Global Transfer Report 2025: Key Figures, Market Trends, and Why It Matters for Future FIFA Agents

The Global Transfer Report 2025, published by FIFA, provides an in-depth analysis of the global football transfer market. Using data from the FIFA TMS, this report highlights the economic, geographical and contractual trends of professional and amateur football. A reference document for sports agents and candidates for the FIFA agent exam.

Last updated: 27/02/2026
Ilian Farza
Ilian Farza
Global Transfer Report 2025: Key Figures, Market Trends, and Why It Matters for Future FIFA Agents

The Global Transfer Report 2025 is FIFA’s flagship publication on the international football transfer market. Based on data from the FIFA Transfer Matching System (TMS), it provides a detailed, data-driven look at how players move between clubs worldwide over a full calendar year.

For anyone preparing for the FIFA Football Agent Exam, this report is not just a set of numbers. It is a practical bridge between the regulatory framework you study in the official materials and the way the international transfer system actually operates in the real world.

This article breaks down what the Global Transfer Report 2025 contains, highlights its key figures and trends across men’s, women’s, and amateur football, and explains how candidates can use it strategically when preparing for the FIFA agent exam.

Illustration of the Global Transfer Report 2025

What is the Global Transfer Report 2025?

The Global Transfer Report 2025 is an annual analytical study produced by FIFA. It is built on transactional data recorded in the FIFA Transfer Matching System (TMS), the mandatory online platform used by member associations and clubs to process international transfers and related documentation.

All data in the report relates to international transfers—moves between clubs affiliated to different national associations—completed during the 2025 calendar year.
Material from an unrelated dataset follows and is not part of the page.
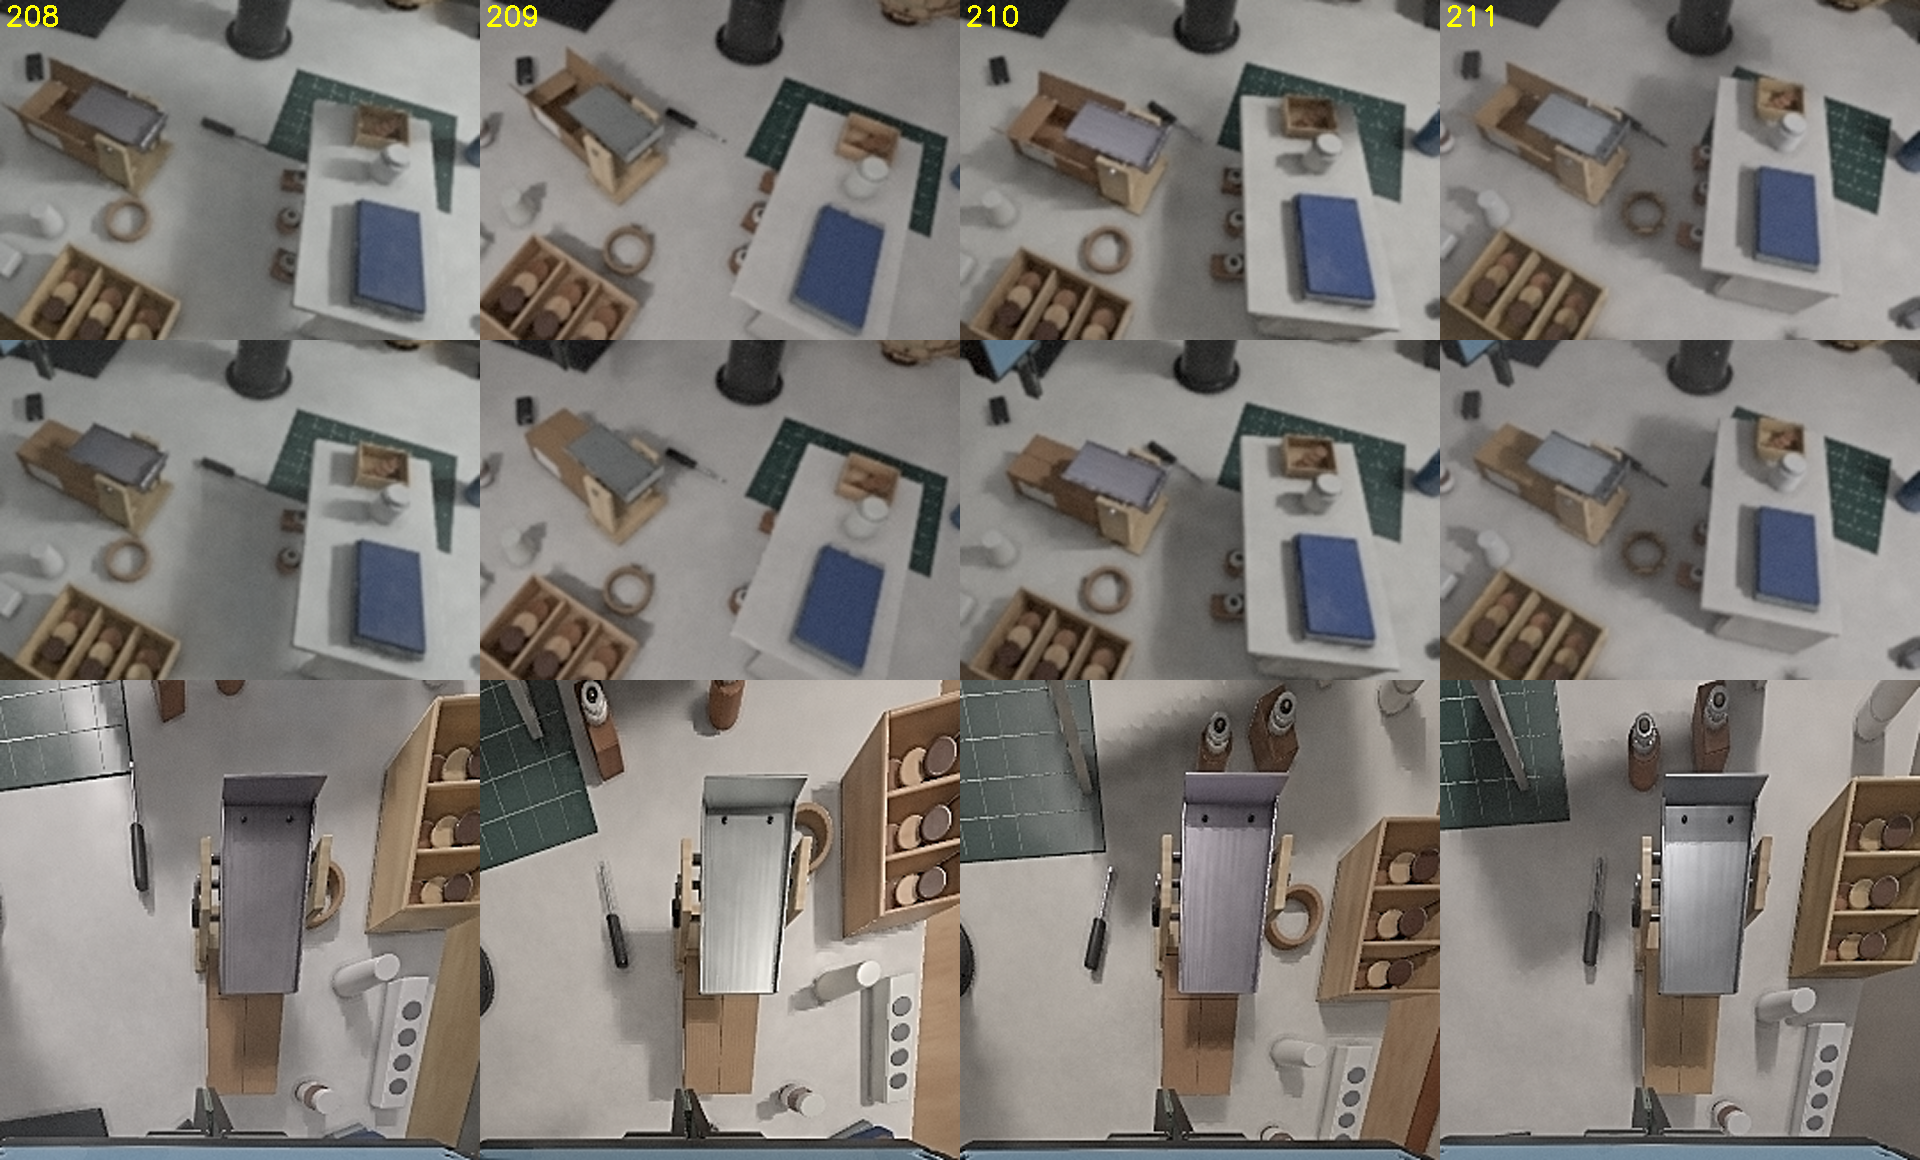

The report consolidates and analyses:

  • The total volume of transfers worldwide
  • Transfer fees and financial flows between associations
  • Types of transactions (permanent transfers, loans, free-agent signings)
  • Contractual details (contract length, first professional contracts, options)
  • Player characteristics (age, nationality, position, status)
  • Geographic patterns of movement (between and within confederations)

Crucially, the report covers three broad segments of the global game:

  • Men’s professional football
  • Women’s professional football
  • Amateur football

Taken together, these segments give a 360-degree view of the international player market and the way the current regulatory framework shapes mobility.

How the Global Transfer Report 2025 Is Structured?: Composition of the Global Transfer Report 2025

The report is organised so that readers can easily isolate trends in a specific segment of the market while still understanding how everything fits within FIFA’s global regulatory architecture. It is composed of four main parts.

1. An introduction to the regulatory and institutional framework

The opening section sets out the regulatory context in which the 2025 transfer year takes place.

A key feature here is the explanation of the interim regulatory framework adopted by FIFA following the Court of Justice of the European Union (CJEU) decision in the Lassana Diarra case. That judgment found that certain provisions of the FIFA Regulations on the Status and Transfer of Players (RSTP)—especially those concerning compensation for breach of contract, joint and several liability, and restrictions linked to the International Transfer Certificate (ITC)—were incompatible with EU law on competition and free movement.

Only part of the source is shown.